Nanodiamonds as sensitive sensors to study tetherin structure and dynamics

纳米金刚石作为敏感传感器来研究系链蛋白结构和动力学

• 批准号: 318290668
• 负责人: Professor Dr. Fedor Jelezko
• 金额: --
• 依托单位: Institut für Molekulare Virologie
• 依托单位国家: 德国
• 项目类别: Priority Programmes
• 财政年份: 2016
• 资助国家: 德国
• 起止时间: 2015-12-31 至 2019-12-31
• 项目状态: 已结题
• 来源: https://gepris.dfg.de/gepris/projekt/318290668?language=en
• 关键词: Nanodiamonds; sensitive; sensors; study; tetherin

Human tetherin blocks virus release and also acts as a pattern recognition receptor to induce NF-kB-dependent antiviral gene expression in HIV-1 infected cells. The ability to restrict virion release is conserved among tetherin orthologues from different species and evolved hundreds of millions of years ago. However, innate viral sensing seems to be an evolutionarily recent activity of tetherin and only human and (to a lesser extent) greater apes tetherin orthologues were reported to act as innate immune sensors, whereas tetherins from monkeys and other species lack this function. Viral sensing involves the phosphorylation of conserved tyrosine residues in the cytoplasmic tails of tetherin dimers but the exact mechanism and the structural requirements for viral sensing by tetherin remain to be determined. Quantum sensors based on nitrogen-vacancy defects (N-V) in nanodiamonds offer great potential to achieve single molecule detection of proteins in their native environment with atomic resolution of ligand binding sites under ambient conditions. Our collaborative project focuses on the application of N-V magnetometry for resolving the virion capturing site of the membrane receptor tetherin with atomic precision and for monitoring tetherin dynamics inside the membrane upon virion binding. Thus, analyses with ND sensors could yield fundamental information regarding the dynamics of HIV-1 binding and signal transduction of this important innate antiviral factor. Overall, it is expected that the implementation of quantum sensing in biology provides radically new insights into the structure and dynamics of challenging biomolecules such as the membrane tetherin in its native environement thus providing the first method that would allow collecting structural information with atomic resolution in a non-invasive fashion under physiological conditions.

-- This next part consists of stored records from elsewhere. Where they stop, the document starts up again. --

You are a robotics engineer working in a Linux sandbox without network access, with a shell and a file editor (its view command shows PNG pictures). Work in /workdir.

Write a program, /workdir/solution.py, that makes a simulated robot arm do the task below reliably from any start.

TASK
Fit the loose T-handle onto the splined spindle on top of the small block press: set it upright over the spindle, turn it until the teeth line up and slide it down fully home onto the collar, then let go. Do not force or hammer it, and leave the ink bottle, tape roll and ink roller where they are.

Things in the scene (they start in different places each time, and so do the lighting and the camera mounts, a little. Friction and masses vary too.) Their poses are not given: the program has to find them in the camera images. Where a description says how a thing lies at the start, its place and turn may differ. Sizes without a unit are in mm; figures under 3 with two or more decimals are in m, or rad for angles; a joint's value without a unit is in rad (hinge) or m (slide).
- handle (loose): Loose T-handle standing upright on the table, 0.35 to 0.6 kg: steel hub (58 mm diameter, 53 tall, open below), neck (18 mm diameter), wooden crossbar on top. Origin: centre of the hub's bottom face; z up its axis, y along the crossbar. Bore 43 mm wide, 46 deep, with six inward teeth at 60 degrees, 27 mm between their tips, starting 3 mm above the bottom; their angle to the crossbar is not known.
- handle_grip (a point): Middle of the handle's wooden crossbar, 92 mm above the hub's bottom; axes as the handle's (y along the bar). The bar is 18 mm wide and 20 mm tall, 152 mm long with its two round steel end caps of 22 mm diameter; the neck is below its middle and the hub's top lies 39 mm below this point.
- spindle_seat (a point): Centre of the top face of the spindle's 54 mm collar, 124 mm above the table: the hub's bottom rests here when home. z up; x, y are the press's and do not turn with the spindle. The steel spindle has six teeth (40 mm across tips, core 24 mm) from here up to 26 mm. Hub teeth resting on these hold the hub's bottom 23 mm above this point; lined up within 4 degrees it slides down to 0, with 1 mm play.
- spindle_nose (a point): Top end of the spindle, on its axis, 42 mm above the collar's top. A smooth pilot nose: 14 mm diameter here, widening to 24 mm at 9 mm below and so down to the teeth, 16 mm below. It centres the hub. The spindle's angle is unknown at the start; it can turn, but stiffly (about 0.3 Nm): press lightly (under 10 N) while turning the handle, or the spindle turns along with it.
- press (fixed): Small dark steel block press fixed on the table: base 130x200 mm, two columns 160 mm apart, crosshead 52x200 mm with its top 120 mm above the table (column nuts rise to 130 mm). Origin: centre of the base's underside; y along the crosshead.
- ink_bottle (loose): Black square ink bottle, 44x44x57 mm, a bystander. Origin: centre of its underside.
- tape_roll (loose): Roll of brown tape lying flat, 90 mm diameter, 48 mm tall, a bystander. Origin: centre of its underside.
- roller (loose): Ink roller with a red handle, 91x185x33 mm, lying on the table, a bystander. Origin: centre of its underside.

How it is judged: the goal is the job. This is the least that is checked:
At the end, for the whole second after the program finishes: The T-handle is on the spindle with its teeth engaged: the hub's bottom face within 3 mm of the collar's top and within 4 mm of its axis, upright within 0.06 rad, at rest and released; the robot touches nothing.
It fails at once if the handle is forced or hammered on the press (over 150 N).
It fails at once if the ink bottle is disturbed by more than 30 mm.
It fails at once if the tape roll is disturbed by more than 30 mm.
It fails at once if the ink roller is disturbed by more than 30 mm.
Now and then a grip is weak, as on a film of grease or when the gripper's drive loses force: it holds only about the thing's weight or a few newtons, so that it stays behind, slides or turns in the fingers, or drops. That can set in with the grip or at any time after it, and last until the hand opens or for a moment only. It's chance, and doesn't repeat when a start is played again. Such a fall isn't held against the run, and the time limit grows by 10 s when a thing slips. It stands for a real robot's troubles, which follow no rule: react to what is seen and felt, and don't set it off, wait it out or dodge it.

人Tetherin可阻断病毒释放，也可作为模式识别受体在HIV-1感染细胞中诱导依赖于NF-kB的抗病毒基因表达。限制病毒粒子释放的能力在不同物种的Tetherin同源基因中是保守的，并在数亿年前进化出来。然而，与生俱来的病毒感知似乎是Tetherin的一种进化新近的活动，只有人类和(在较小程度上)更大的类人猿tetherin同源基因被报道作为先天性免疫传感器，而来自猴子和其他物种的tetherin缺乏这一功能。病毒感知涉及到保守的酪氨酸残基在Tetherin二聚体的细胞质尾巴中的磷酸化，但Tetherin感知病毒的确切机制和结构要求仍有待确定。基于纳米钻石中氮空位缺陷(N-V)的量子传感器具有很大的潜力，可以在环境条件下通过原子分辨配体结合位置来实现对自然环境中蛋白质的单分子检测。我们的合作项目集中在N-V磁测量的应用上，以原子精度解析膜受体Tetherin的病毒粒子捕获位置，并在病毒粒子结合时监测膜内的Tetherin动力学。因此，使用ND传感器的分析可以提供关于HIV-1结合的动力学和这种重要的先天抗病毒因子的信号转导的基本信息。总体而言，预计量子传感在生物学中的实施将为具有挑战性的生物分子(如膜系留在其自然环境中)的结构和动力学提供全新的见解，从而提供第一种方法，允许在生理条件下以非侵入性的方式收集具有原子分辨率的结构信息。